“Sotto l’alibi della Palestina un movimento violento contro il governo”: cosa dice il dossier riservato di Fratelli d’Italia

"Sotto l'alibi della Palestina si sta organizzando un movimento violento contro il governo della nazione". È l’incipit di un dossier riservato, classificato "ad uso interno, non adatto alla diffusione", recapitato ieri dalla segreteria di Fratelli d'Italia a tutti i parlamentari del partito. Il testo, redatto dall’ufficio studi che fa capo al sottosegretario a Palazzo Chigi Giovanbattista Fazzolari, indica in "maranza, anarchici e antagonisti" i presunti registi delle mobilitazioni in solidarietà a Gaza.
Il documento fa esplicito riferimento agli scontri di lunedì alla stazione centrale di Milano, nel pieno dello sciopero generale indetto dalla Usb e sostenuto dal Collettivo Autonomo Lavoratori Portuali di Genova (Calp) per chiedere la fine del genocidio a Gaza, l'occupazione illegale della Palestina e gli accordi militari con Israele. Secondo FdI, le iniziative che quel giorno hanno bloccato porti, linee ferroviarie e tangenziali in più di 80 città sarebbero state "palesemente coordinate, con l'obiettivo di paralizzare il Paese colpendo i più importanti nodi logistici". Il partito di Giorgia Meloni arriva a evocare "il pericolo del fondamentalismo islamico", ipotizzando che dietro la Global Sumud Flotilla ci sia invece "un disegno in buona parte guidato da Hamas", e non un movimento umanitario nato dal basso.
La giornata dello sciopero e le reazioni del governo
Il 22 settembre, data dello sciopero generale, l'Italia ha visto la più ampia mobilitazione per Gaza dall'inizio dell'invasione militare israeliana in Palestina. Dalle metropoli ai paesi di provincia si sono fermati porti e stazioni, si sono bloccate strade, si è rallentato il ritmo del lavoro e della vita quotidiana: insegnanti, operai della logistica, lavoratrici e lavoratori dei servizi, migranti, precari, genitori con figli, pensionati e migliaia di studenti sono tornati in piazza spinti dalla volontà di affermare che il massacro quotidiano di Gaza riguarda anche l'Italia. Una protesta in larga parte pacifica, capace di superare sigle e appartenenze. Solo in serata, la premier Giorgia Meloni ha preso parola, ma solo per diffondere sui propri canali social le immagini degli scontri milanesi, senza mai citare Gaza né le ragioni dello sciopero e trasformando così la mobilitazione di centinaia di migliaia di persone in una questione di ordine pubblico. Il giorno successivo è arrivata poi la richiesta formale del capogruppo FdI alla Camera, Galeazzo Bignami, che ha sollecitato il ministro dell'Interno Matteo Piantedosi a riferire in Parlamento su chi avrebbe "cercato di portare un attacco alle istituzioni". Intervenendo poi a un convegno al Senato insieme al collega Lucio Malan, Bignami ha poi ripreso le tesi del dossier parlando di movimenti pacifisti "eterodiretti da Hamas".

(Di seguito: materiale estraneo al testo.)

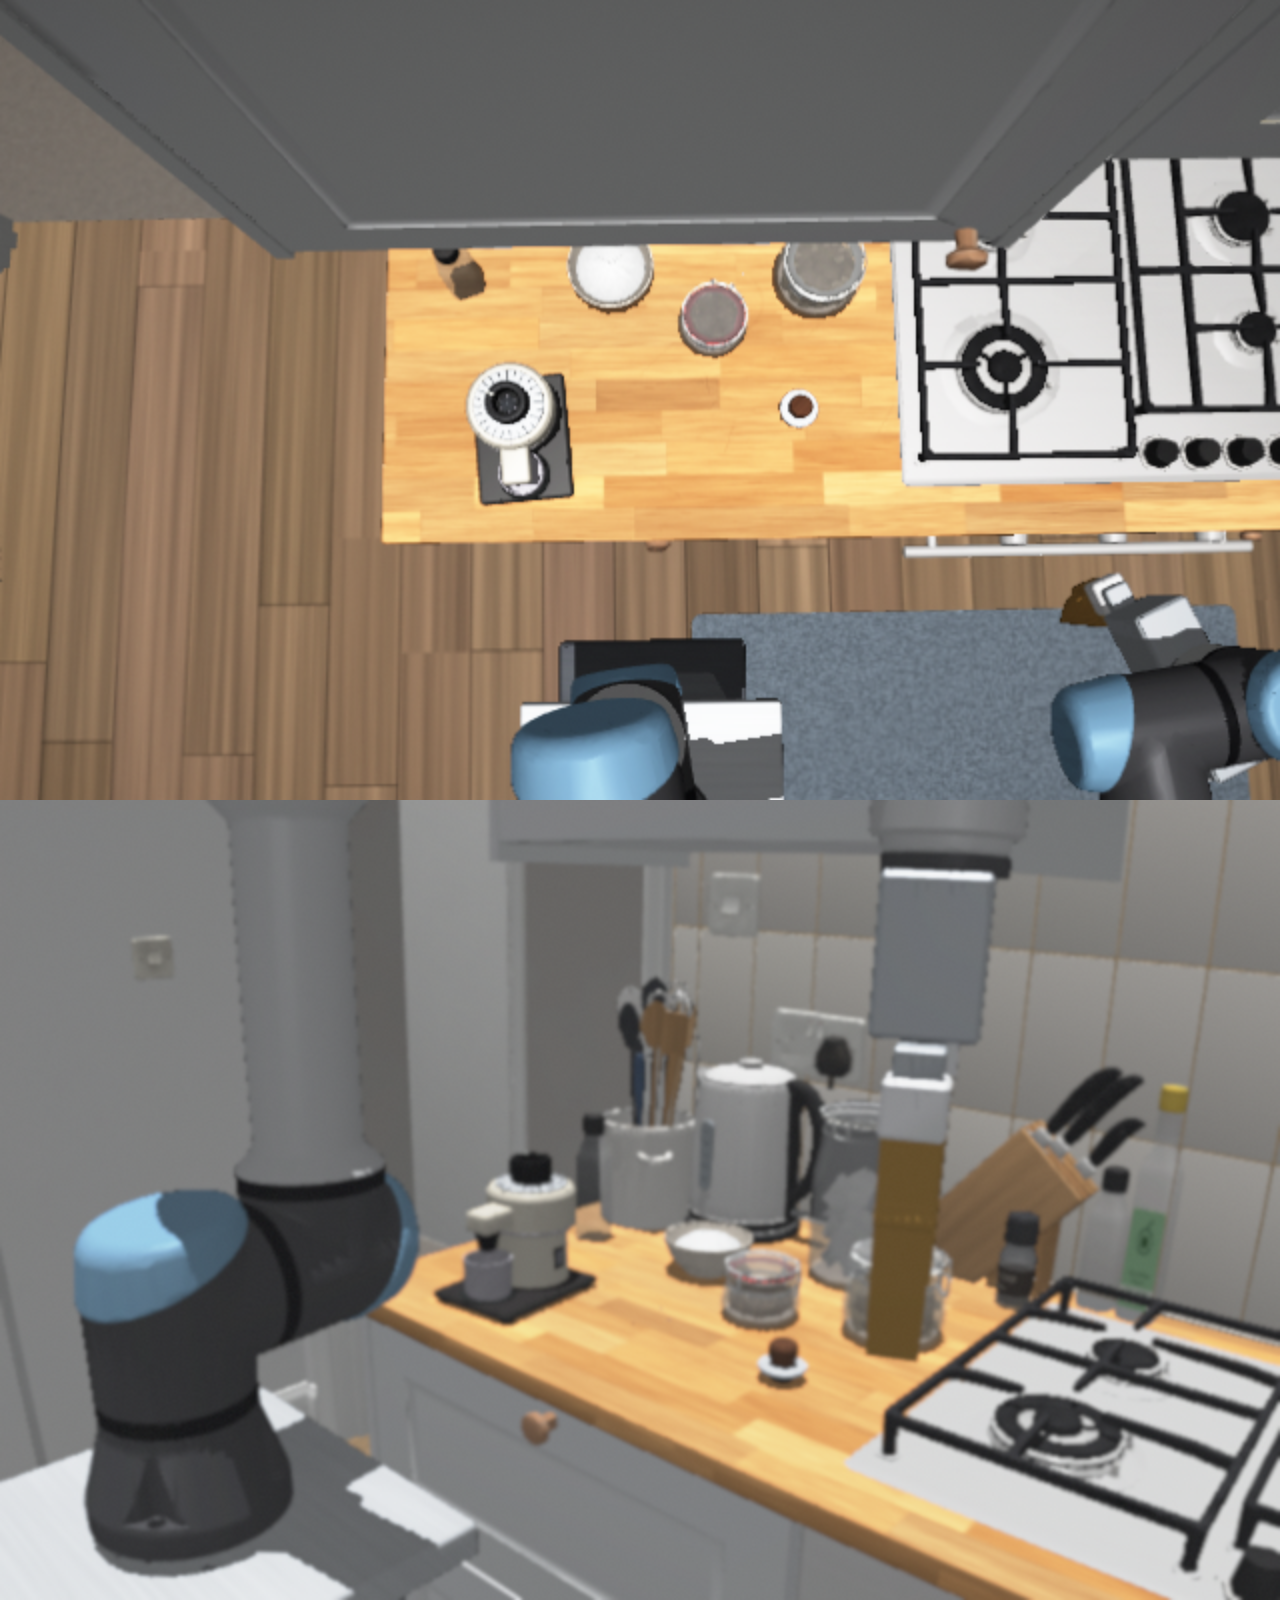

Nel clima già acceso è intervenuto anche Matteo Salvini: il leader della Lega ha proposto che chi organizza una manifestazione debba versare una cauzione da trattenere in caso di disordini. La misura è stata subito respinta da Forza Italia e ha creato imbarazzo anche in Fratelli d'Italia, ma conferma un segnale di quanto nel centrodestra cresca l'idea di una stretta nei confronti delle piazze.
Una stretta che preoccupa
Il dossier e le dichiarazioni politiche che lo hanno seguito riaprono la discussione sui limiti del diritto di protesta e sul ruolo delle istituzioni nel garantire ordine pubblico senza restringere spazi di partecipazione democratica. L'ipotesi di una regia coordinata e violenta dietro le mobilitazioni, avanzata nel documento interno di Fratelli d'Italia, non è poi accompagnata da alcuna prova documentale e un approccio di questo tipo rischia di alimentare una narrazione pericolosa e generalizzante che finisce per mettere sullo stesso piano manifestazioni pacifiche e singoli episodi di tensione. La proposta di una cauzione obbligatoria per poter manifestare, rilanciata da Matteo Salvini, ha sollevato dubbi all'interno anche della stessa maggioranza: al momento non esiste alcun riferimento normativo che preveda misure simili, e l'ipotesi viene considerata da più parti come un potenziale ostacolo al diritto costituzionale di manifestare liberamente. In un contesto di crescente polarizzazione, il rischio è che il dissenso venga letto in chiave esclusivamente securitaria, con effetti che potrebbero incidere sulle garanzie democratiche riconosciute dalla Costituzione.